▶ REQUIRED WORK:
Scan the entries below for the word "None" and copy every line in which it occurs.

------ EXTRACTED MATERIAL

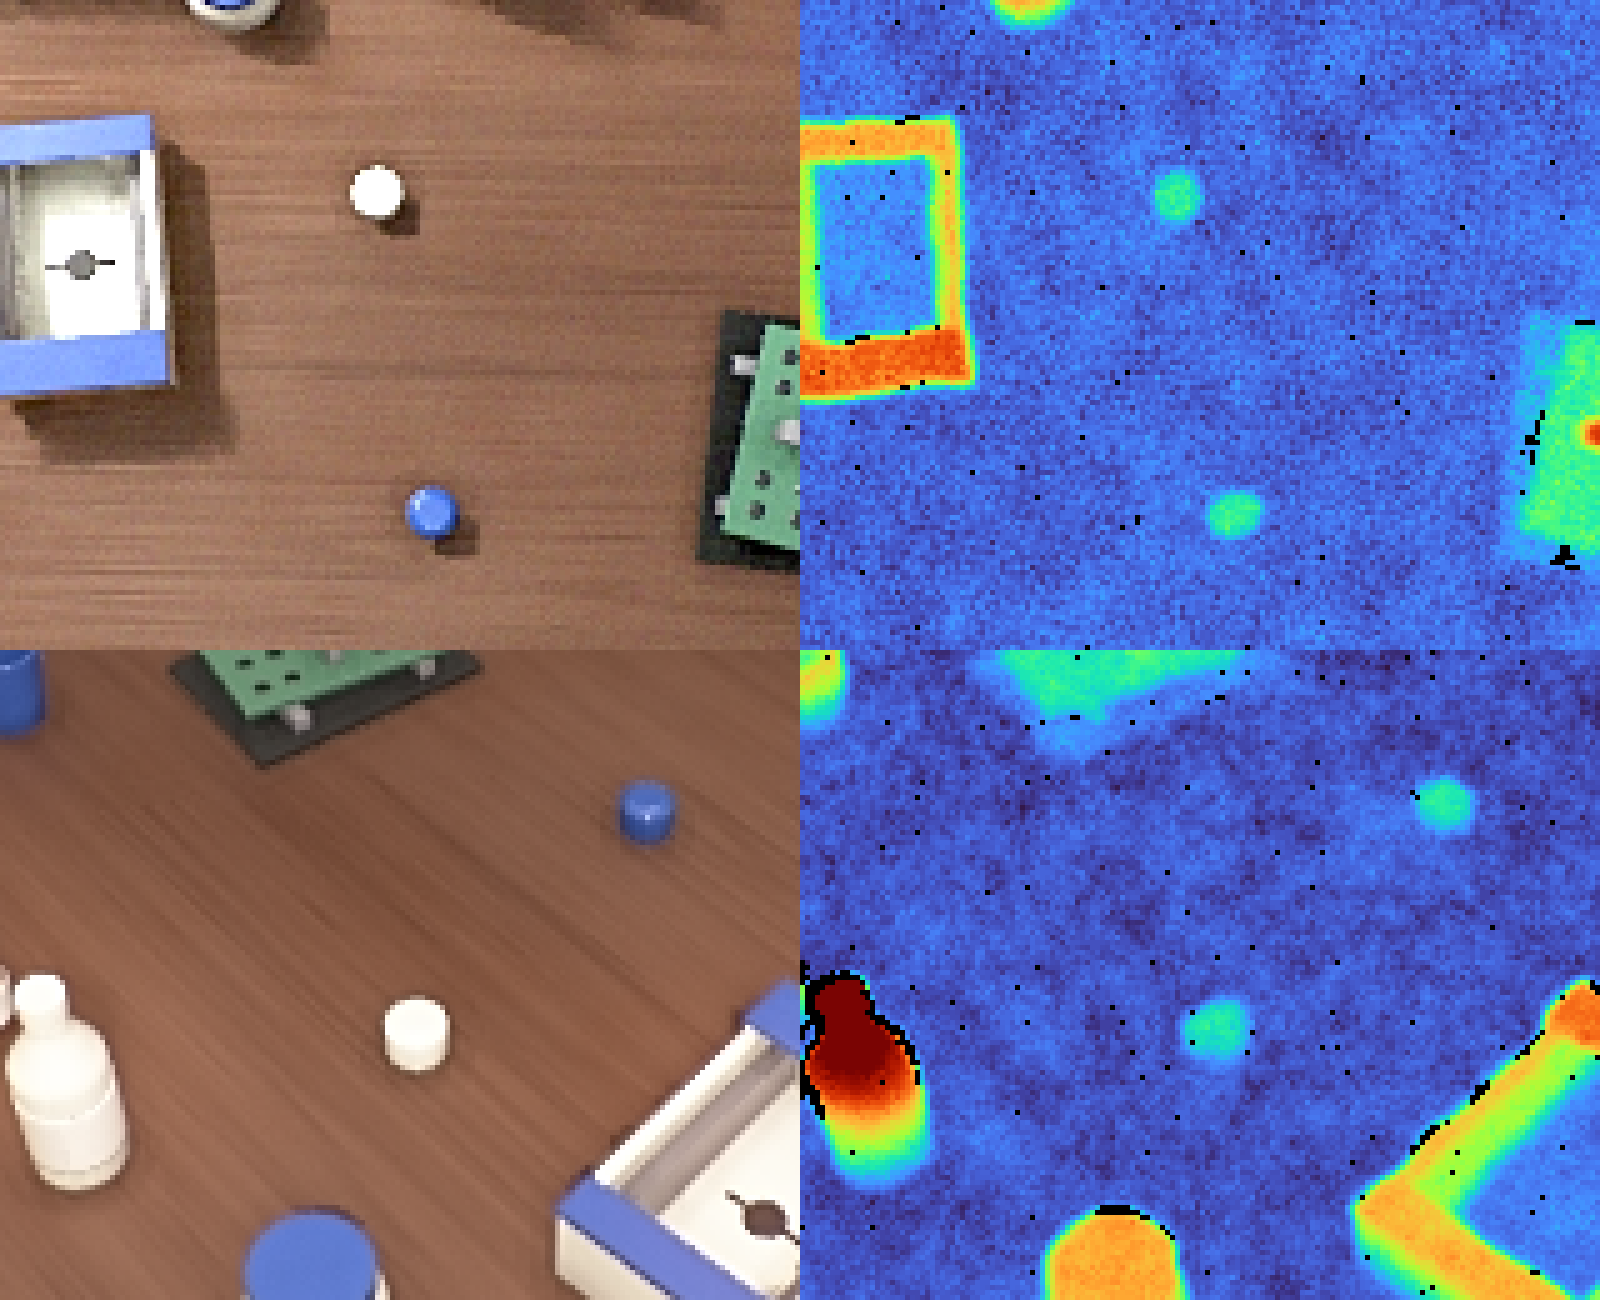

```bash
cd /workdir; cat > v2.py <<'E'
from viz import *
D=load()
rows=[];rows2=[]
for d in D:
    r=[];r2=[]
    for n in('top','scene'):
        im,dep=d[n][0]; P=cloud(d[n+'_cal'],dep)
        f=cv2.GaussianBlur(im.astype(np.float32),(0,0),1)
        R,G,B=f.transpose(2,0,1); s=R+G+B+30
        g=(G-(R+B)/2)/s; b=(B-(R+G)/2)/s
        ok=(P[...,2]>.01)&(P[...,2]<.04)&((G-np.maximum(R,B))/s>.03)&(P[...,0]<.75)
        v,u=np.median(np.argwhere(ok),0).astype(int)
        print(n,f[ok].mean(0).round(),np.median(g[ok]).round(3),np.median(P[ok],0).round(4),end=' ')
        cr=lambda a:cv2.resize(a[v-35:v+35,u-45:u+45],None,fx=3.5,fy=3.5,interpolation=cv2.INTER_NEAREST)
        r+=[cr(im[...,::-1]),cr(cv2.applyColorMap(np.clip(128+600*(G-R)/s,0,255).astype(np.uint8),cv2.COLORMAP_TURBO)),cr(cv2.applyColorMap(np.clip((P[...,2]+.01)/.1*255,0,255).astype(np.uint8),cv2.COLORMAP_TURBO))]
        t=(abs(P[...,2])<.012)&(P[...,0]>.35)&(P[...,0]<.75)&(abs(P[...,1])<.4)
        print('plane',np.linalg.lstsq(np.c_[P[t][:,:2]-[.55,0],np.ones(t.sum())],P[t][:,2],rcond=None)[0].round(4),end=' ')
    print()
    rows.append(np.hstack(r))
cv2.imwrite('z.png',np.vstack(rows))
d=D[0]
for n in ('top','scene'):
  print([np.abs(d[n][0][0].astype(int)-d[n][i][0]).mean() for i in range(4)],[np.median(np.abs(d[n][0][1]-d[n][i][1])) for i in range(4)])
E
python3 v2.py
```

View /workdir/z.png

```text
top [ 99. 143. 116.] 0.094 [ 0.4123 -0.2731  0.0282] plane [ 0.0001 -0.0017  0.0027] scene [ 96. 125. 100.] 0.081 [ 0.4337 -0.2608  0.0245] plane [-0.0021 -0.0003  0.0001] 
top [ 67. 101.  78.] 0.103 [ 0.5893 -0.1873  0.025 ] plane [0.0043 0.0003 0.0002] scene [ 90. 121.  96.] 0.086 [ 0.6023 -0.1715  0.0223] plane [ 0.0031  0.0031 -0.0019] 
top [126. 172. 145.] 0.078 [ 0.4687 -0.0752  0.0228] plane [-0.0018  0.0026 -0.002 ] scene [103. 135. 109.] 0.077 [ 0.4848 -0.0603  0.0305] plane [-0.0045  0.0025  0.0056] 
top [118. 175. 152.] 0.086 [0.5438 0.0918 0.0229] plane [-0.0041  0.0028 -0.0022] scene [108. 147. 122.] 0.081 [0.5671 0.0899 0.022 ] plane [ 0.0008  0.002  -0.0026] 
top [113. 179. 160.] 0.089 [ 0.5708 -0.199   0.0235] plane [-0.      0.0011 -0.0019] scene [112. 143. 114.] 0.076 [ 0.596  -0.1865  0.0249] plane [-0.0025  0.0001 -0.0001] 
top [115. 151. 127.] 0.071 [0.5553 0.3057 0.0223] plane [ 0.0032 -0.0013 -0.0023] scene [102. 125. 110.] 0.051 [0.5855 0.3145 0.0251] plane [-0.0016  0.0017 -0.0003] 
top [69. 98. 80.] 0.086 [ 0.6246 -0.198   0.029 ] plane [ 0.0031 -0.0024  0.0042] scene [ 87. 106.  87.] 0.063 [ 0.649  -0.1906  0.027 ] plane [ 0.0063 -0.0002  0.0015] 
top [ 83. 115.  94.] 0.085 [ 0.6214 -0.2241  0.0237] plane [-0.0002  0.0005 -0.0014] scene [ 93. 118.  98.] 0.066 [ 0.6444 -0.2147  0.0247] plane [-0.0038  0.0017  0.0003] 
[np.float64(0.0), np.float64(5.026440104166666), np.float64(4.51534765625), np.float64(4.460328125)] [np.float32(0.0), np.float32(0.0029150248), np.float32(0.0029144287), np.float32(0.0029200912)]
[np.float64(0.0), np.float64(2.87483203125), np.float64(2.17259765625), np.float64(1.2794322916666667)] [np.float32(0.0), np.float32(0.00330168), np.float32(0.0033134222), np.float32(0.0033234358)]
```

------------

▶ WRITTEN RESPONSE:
        cr=lambda a:cv2.resize(a[v-35:v+35,u-45:u+45],None,fx=3.5,fy=3.5,interpolation=cv2.INTER_NEAREST)
        print('plane',np.linalg.lstsq(np.c_[P[t][:,:2]-[.55,0],np.ones(t.sum())],P[t][:,2],rcond=None)[0].round(4),end=' ')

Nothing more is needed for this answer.